Mientras terminaban de ordenar el negocio, su madre comenzó a hablar sin parar. Siempre lo hacía cuando estaba enojada, lo cual no ocurría con tanta frecuencia. Pero cuando ocurría, volvía a enumerar la decena de razones por las cuales Berenice merecía algún tipo de castigo: la divulgación del secreto para obtener rosas perfectas a la vecina del departamento cinco, la utilización de platos de plástico para las galletas en lugar de los de cerámica, la conversación demasiado confiada con cualquier extraño. La lista siguió, pero Berenice dejó de prestar atención en ese punto porque fue entonces, igual que en esos juegos que muestran dos dibujos en apariencia idénticos pero que contienen sutiles detalles que los diferencian, que recordó todas las veces que había visto al hombre del clavel sin darse cuenta. Al menos habían sido tres después del primer encuentro en el museo. La primera, a la salida del colegio: al pasar discutiendo con unos compañeros la posibilidad de bajar al río, lo había visto sentado a la mesa del café de enfrente mientras leía el periódico. Unos días después, se había encontrado con su mirada a través del vidrio de la barbería de Max Cercone. Y todavía recordaba una tercera, en La Nave de los Locos. Esa vez el hombre se había quedado en silencio con una taza de té y un libro mientras ella hablaba con Halley de los progresos de Emma Lynn en los planes para la subasta.

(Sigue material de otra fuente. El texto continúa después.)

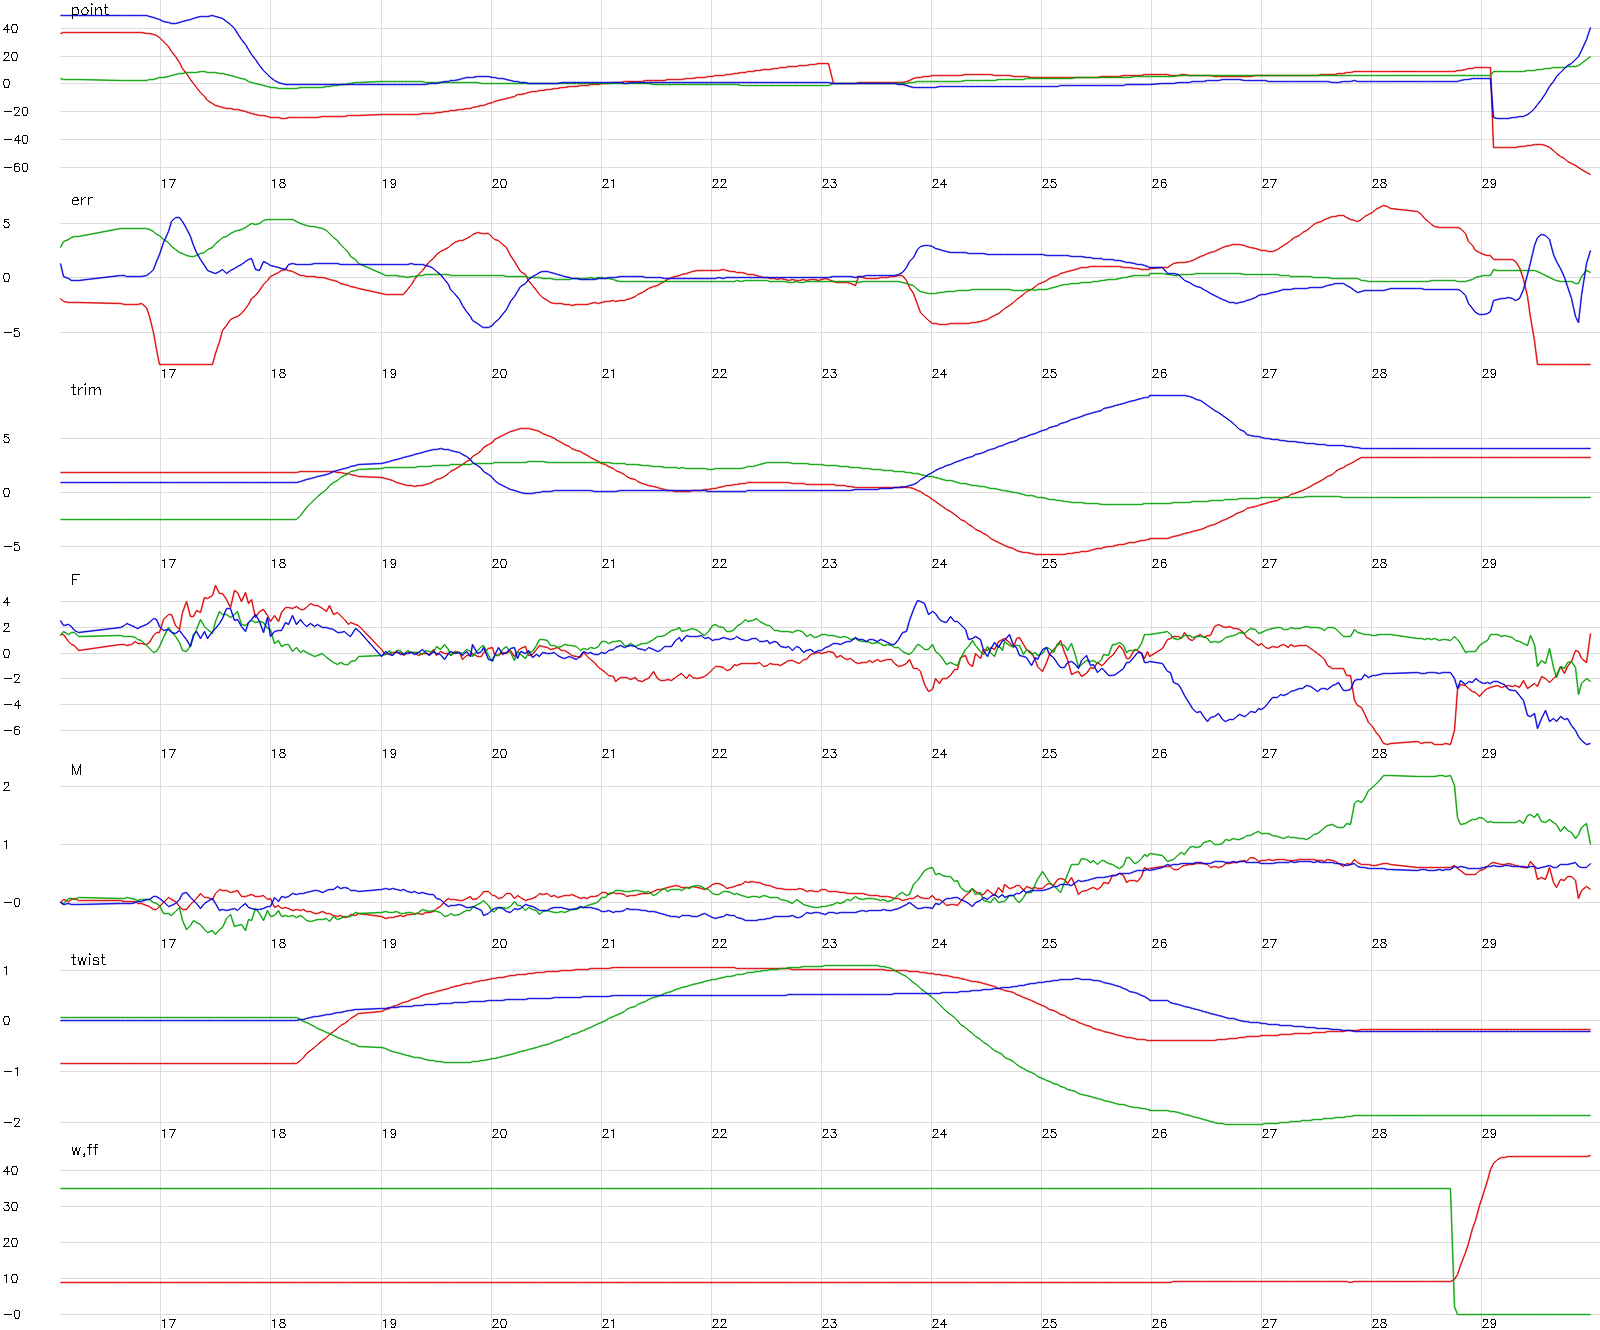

Esa noche dejó que su madre siguiera enumerando errores tan viejos que llegaban hasta el verano anterior y aceptó el castigo sin protestar (no más visitas a Omar y Halley hasta la semana siguiente y la limpieza de todos los armarios de la casa). Solamente le contó el encuentro que había tenido con el hombre en el Museo de Artes y Ciencias Naturales de la ciudad. No quería saber cuál sería el castigo de Emma Lynn si le confesaba lo que acababa de descubrir: que el hombre del clavel la había estado siguiendo y que probablemente había venido a la subasta sólo porque ella, Berenice, lo había informado del evento sin darse cuenta.